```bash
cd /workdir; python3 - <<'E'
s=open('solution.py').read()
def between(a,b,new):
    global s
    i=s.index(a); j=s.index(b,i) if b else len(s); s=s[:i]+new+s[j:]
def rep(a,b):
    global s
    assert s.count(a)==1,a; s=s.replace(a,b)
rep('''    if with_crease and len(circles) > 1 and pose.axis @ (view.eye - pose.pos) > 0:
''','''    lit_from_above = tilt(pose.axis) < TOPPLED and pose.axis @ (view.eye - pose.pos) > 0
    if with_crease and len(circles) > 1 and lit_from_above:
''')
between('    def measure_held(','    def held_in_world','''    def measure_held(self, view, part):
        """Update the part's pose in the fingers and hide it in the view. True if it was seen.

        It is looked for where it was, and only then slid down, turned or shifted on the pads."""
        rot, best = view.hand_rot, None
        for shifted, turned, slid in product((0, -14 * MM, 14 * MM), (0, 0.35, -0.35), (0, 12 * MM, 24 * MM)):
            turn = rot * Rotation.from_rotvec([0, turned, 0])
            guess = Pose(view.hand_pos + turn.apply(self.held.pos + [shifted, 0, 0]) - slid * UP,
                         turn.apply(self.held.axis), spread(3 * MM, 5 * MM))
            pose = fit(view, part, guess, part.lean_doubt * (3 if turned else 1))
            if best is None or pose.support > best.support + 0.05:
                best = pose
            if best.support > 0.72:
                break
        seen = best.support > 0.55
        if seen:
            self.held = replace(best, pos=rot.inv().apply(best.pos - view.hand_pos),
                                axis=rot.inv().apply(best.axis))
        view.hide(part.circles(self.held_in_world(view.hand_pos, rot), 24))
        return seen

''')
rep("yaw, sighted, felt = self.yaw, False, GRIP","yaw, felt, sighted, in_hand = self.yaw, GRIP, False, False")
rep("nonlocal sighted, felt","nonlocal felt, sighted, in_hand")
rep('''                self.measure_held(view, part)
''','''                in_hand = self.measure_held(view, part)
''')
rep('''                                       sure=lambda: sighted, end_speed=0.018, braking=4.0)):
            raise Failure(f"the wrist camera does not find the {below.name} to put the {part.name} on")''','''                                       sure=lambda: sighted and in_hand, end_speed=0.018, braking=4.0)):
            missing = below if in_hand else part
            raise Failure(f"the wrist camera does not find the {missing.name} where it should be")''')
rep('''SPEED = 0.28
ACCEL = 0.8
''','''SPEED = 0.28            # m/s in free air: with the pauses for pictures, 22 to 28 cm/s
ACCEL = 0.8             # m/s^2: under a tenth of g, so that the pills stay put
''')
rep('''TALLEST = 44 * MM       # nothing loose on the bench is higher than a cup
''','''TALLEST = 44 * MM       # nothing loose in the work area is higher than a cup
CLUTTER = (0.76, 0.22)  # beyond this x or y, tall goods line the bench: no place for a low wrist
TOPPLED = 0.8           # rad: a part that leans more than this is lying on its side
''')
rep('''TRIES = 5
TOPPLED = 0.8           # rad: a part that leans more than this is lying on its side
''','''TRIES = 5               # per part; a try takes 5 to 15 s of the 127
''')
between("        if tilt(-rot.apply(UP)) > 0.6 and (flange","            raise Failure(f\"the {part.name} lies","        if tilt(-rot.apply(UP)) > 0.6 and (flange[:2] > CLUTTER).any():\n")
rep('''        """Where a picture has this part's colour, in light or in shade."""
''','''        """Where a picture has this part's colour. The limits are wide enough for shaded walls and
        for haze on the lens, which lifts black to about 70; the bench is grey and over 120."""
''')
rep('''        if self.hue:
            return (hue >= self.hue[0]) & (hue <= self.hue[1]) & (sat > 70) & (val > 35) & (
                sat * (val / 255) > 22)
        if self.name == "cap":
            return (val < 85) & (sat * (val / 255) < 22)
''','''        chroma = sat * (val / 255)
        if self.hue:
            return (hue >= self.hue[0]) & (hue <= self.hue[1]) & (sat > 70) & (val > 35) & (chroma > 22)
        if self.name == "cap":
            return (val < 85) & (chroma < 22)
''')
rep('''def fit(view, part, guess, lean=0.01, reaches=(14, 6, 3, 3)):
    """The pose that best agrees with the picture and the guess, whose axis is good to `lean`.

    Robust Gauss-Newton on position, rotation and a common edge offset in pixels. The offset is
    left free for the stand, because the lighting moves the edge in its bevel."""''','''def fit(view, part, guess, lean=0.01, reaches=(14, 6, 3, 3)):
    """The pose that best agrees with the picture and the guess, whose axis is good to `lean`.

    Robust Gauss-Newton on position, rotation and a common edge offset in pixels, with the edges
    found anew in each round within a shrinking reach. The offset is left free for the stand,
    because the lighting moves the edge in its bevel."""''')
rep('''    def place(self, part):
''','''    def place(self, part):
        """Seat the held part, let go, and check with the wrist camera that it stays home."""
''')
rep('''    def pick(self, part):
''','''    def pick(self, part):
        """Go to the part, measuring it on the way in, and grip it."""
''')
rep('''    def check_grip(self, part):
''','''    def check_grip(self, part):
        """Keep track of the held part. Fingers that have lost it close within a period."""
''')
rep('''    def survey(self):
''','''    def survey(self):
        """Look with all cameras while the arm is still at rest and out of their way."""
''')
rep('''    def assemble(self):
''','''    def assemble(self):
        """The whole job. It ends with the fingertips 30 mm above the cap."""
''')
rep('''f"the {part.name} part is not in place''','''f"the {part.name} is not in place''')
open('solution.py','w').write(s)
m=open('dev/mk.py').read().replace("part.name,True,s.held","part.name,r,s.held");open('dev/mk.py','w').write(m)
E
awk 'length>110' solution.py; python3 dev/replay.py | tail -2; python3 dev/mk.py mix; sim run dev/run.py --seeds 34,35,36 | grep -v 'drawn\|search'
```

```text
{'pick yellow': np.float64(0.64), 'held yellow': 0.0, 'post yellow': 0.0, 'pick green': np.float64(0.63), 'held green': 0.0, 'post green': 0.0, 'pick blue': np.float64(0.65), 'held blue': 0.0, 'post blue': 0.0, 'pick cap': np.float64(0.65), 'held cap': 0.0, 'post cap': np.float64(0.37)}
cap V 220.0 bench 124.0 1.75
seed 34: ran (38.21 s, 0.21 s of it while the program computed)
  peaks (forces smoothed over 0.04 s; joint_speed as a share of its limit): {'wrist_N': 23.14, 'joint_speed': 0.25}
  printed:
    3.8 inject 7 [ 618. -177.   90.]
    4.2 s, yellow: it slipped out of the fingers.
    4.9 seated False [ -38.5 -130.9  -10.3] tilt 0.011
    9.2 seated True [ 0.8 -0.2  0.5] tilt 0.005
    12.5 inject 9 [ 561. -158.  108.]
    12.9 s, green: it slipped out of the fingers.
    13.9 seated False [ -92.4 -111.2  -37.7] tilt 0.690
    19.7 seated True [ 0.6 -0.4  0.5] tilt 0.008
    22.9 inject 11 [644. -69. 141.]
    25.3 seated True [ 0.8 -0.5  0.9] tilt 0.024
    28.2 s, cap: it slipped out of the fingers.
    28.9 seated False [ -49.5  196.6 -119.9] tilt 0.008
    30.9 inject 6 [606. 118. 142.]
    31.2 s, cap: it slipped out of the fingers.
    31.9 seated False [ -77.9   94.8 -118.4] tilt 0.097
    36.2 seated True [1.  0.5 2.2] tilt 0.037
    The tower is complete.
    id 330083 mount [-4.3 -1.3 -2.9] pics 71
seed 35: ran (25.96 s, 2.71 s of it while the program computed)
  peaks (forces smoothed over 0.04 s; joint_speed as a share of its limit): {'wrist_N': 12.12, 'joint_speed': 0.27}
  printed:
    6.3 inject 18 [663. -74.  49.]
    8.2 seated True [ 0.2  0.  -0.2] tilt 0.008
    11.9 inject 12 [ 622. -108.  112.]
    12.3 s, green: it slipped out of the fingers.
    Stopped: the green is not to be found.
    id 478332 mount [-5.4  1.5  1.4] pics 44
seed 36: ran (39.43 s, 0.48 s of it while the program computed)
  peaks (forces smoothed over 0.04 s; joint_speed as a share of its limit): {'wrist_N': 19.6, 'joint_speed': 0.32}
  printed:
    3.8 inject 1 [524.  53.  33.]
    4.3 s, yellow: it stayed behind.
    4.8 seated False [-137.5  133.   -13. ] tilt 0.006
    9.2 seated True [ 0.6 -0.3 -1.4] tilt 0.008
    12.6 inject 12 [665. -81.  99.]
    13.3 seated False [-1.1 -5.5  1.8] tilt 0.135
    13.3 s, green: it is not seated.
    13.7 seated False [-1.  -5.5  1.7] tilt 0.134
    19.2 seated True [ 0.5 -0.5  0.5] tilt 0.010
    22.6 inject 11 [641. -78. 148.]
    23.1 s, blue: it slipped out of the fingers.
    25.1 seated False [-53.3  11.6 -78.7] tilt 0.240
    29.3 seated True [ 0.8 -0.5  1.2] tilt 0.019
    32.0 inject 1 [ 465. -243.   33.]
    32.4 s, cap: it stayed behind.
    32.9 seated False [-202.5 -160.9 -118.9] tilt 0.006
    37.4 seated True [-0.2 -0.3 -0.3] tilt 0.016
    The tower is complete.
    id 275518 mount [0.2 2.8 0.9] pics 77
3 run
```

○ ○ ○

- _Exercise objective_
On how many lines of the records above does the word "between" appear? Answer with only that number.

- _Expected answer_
3